Russell George Allan, *23 June 1923 Cincinnati, †27 June 2009 Boston, American composer, arranger, jazz theorist, pianist, and jazz drummer. As a teenager, he played drums in jazz clubs in Cincinnati. In the mid-1940s, he received a scholarship to Wilberforce University; during his studies, he was a member of the university band, the Collegians. After a year, he interrupted his studies due to tuberculosis; during his stay in hospital (1945–46), he learned the basics of harmony and arrangement; he also began work on his treatise The Lydian Chromatic Concept of Tonal Organisation (published in New York in 1953, 2nd edition in 1959). In the second half of the 1940s, he returned to active music-making, composing and writing arrangements for D. Gillespie (Cubano Be/Cubano Bop), C. Thornhill, A. Shaw, B. De Franco (A Bird in Igor’s Yard) and L. Konitz (Ezzthetics, Odjenar); at that time, he took composition lessons from S. Wolpe. In 1956, he formed his own sextet (with A. Farmer and B. Evans, among others), with whom he recorded his album The Jazz Workshop (1956). In 1958–59, he taught jazz courses in Lenox, Massachusetts, during which he lectured on the principles formulated in The Lydian Chromatic Concept. At that time, he composed intensively (including All about Rosie, 1957; New York, NY, 1959) and recorded (albums: Jazz in the Space Age, 1960; At the Five Spot, 1960; In Kansas City, 1960; Stratusphunk, 1960; Ezz-Thetics, 1961; The Outer View, 1962); Russell’s recording sessions featured J. Coltrane, E. Dolphy, M. Roach, B. Evans, D. Ellis, among others. In 1963, he left for Scandinavia, where he lectured at universities in Lund (Sweden) and Vaskilde (Denmark); his students included J. Garbarek, T. Rypdal, P. Mikkelborg, and J. Christensen. In 1969, without severing his ties with Scandinavia, he returned to the United States to take up a position as a lecturer at the New England Conservatory in Boston. In 1972, he recorded the album Living Time, and in the mid-1970s he worked on the second part of The Lydian Chromatic Concept, composing and recording with the big band of Swedish Radio. In the 1980s and 1990s, he was active in New York, conducting his own orchestras (albums: New York Big Band, 1982; The African Game, 1983; So What, 1986), toured the United Kingdom and recorded the albums The London Concert (1990) and It’s About Time (1997). He has received numerous awards and honours for his achievements, including the American National Music Award.

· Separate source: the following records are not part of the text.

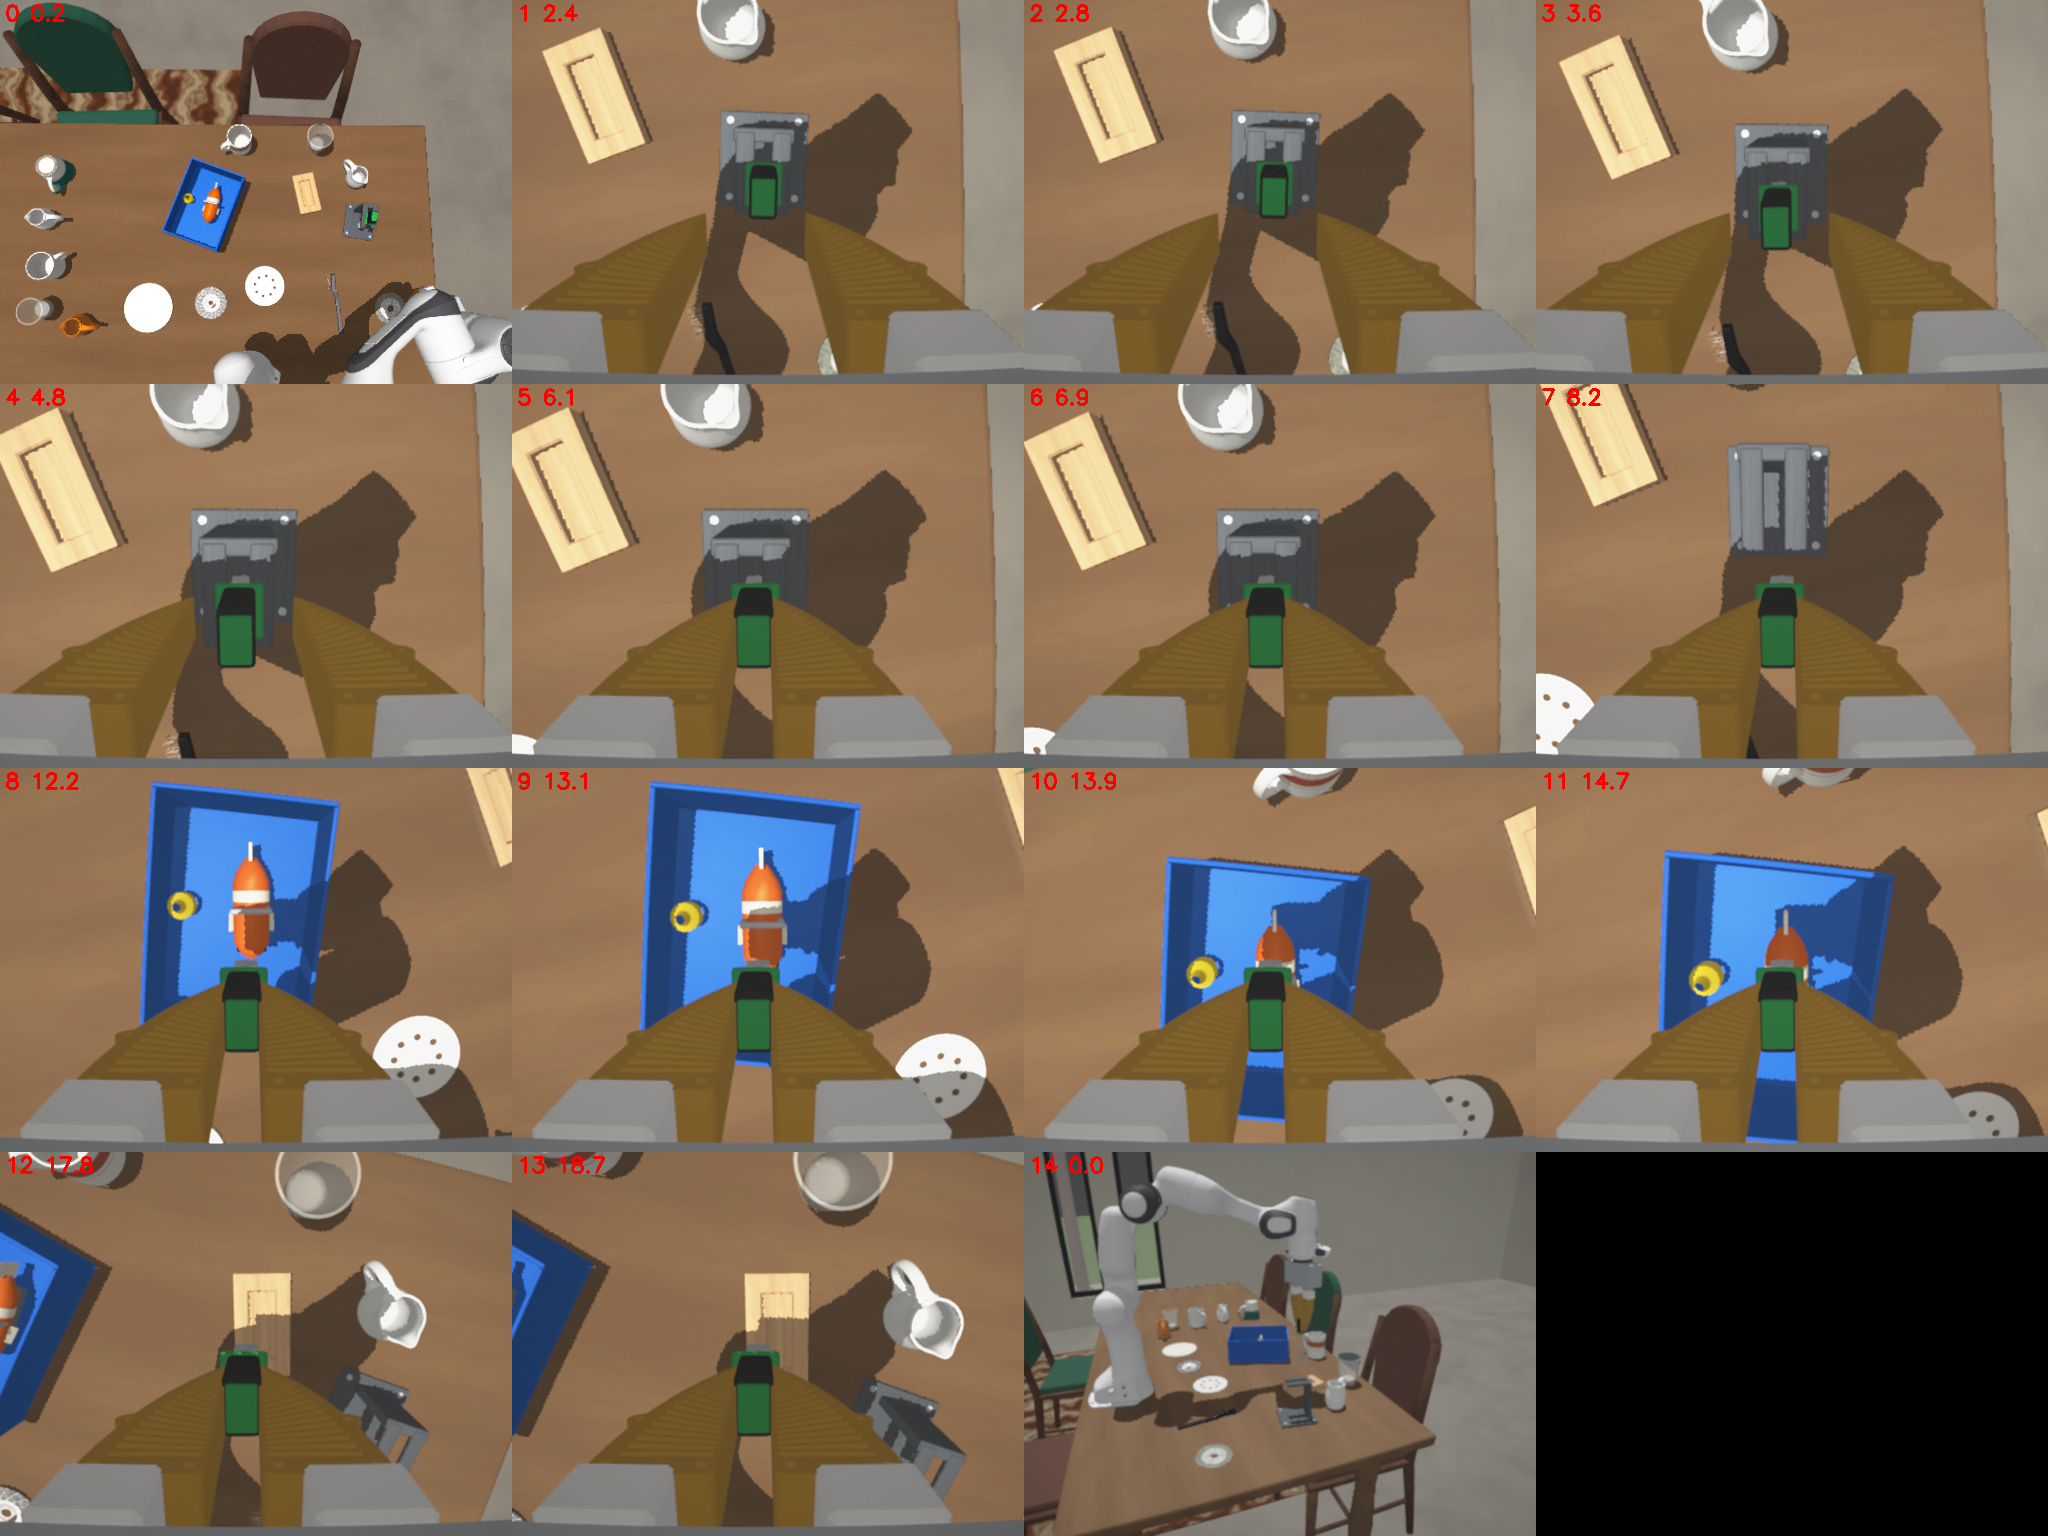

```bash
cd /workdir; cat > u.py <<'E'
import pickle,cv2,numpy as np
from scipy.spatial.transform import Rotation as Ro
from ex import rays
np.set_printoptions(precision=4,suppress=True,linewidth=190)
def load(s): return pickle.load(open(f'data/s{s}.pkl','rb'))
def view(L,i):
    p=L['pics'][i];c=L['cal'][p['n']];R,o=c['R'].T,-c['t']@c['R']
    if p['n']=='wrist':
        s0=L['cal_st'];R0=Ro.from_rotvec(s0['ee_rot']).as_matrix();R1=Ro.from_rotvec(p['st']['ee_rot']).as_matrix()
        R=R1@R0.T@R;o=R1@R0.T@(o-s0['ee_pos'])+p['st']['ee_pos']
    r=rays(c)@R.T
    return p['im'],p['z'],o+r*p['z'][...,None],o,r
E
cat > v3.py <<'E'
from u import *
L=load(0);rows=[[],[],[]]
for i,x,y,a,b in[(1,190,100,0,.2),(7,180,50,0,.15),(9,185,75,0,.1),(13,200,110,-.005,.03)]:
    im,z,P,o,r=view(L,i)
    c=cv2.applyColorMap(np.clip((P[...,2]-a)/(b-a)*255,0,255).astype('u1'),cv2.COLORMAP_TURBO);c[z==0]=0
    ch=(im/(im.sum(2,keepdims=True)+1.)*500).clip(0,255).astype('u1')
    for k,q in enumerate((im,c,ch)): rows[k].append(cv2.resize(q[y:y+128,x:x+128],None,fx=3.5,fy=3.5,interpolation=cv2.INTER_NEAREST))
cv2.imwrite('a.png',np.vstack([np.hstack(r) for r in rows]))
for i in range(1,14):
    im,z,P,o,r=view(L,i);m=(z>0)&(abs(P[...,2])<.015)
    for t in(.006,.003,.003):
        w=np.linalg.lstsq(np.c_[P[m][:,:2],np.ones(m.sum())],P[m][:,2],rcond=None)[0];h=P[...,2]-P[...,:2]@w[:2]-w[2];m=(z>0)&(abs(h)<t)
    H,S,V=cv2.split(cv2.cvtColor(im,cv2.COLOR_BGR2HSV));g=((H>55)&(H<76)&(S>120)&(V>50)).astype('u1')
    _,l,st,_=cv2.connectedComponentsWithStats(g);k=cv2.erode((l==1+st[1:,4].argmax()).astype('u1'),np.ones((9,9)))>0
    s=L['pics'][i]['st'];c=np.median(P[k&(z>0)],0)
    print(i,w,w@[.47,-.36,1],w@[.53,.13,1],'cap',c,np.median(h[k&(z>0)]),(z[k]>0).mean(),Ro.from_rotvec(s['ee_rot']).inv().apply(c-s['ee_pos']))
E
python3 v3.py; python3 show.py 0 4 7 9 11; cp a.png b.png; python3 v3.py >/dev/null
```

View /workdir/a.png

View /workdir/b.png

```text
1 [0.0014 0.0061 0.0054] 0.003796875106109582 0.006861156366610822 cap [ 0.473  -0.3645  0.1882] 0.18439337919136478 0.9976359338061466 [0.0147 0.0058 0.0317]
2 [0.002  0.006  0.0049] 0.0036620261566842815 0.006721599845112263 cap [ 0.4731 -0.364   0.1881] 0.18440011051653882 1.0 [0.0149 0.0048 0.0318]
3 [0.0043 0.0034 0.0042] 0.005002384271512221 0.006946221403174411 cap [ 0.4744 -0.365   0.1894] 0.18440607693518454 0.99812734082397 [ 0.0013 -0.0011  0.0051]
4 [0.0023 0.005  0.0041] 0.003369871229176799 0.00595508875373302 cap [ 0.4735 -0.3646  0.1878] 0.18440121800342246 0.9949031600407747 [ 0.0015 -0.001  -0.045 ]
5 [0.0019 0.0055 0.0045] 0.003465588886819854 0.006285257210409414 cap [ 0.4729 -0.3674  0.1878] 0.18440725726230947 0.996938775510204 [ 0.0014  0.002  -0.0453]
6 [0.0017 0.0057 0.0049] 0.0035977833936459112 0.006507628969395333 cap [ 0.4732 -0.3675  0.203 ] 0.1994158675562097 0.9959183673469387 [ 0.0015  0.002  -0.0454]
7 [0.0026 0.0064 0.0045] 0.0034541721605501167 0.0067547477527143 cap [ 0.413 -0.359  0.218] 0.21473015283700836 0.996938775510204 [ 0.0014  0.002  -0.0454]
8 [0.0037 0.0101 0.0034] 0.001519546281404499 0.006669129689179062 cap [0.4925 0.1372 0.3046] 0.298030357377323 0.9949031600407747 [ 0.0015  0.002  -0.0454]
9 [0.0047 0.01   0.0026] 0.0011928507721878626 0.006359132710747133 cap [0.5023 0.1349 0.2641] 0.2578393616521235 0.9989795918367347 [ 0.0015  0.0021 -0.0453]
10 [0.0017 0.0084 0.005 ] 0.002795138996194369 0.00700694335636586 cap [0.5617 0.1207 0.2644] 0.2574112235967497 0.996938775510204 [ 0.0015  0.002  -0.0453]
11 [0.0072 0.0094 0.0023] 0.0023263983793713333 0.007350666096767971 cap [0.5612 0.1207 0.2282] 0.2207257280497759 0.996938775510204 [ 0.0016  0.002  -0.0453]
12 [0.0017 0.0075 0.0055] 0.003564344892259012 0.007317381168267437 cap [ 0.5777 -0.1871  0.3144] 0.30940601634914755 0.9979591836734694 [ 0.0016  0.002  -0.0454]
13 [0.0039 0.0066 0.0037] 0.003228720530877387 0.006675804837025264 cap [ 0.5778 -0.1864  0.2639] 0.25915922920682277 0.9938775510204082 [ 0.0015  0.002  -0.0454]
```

Russell was one of the most innovative, though not fully appreciated, artists of modern jazz. In the 1950s and 1960s, he was one of the main reformers of musical language. He advocated moving away from the major-minor system in favour of modal scales and tonal freedom, abandoning melodic-harmonic patterns, and giving up improvisation based on the harmonic structure of the theme. His views were directly reflected in his compositions. They show great diversity in terms of form and means – from short pieces for chamber ensembles with extensive arranged parts (including Ezz-Thetic, Concerto for Billy the Kid) through elaborate suites for jazz orchestra (Othello Ballet Suite, Vertical Form VI) to experimental works (including Listen to the Silence, Electronic Sonata for Souls Loved by Nature) with bold combinations of acoustic and electronic sounds and references to the styles and compositional techniques of 20th-century music (Stravinsky, dodecaphony, aleatoric, sonorism). Russell was a pioneer in the field of jazz theory. In his work The Lydian Chromatic Concept, aimed at musicians, composers, and students, he comprehensively addressed issues related to tonality and harmony. The complex structure, some terminological ambiguities and the hermetic language of the treatise limited its reach, but the main ideas contained therein had a strong influence on the music of M. Davis, J. Coltrane, E. Dolphy, C. Bley, J. Garbarek, T. Rypdal and many others. Russell’s work was the first serious contribution to jazz theory, and the concepts formulated in it contributed to the emergence of modal jazz and, indirectly, to the development of free jazz and the Third Stream. Russell, alongside G. Evans, is considered a leading arranger who was able to fully exploit the sonic potential of both modern big bands and smaller ensembles.
Literature: M. Harrison George Russell, in: Jazz on Record. A Critical Guide to the First 50 Years, 1917–1967, ed. A. McCarthy et al., London 1968.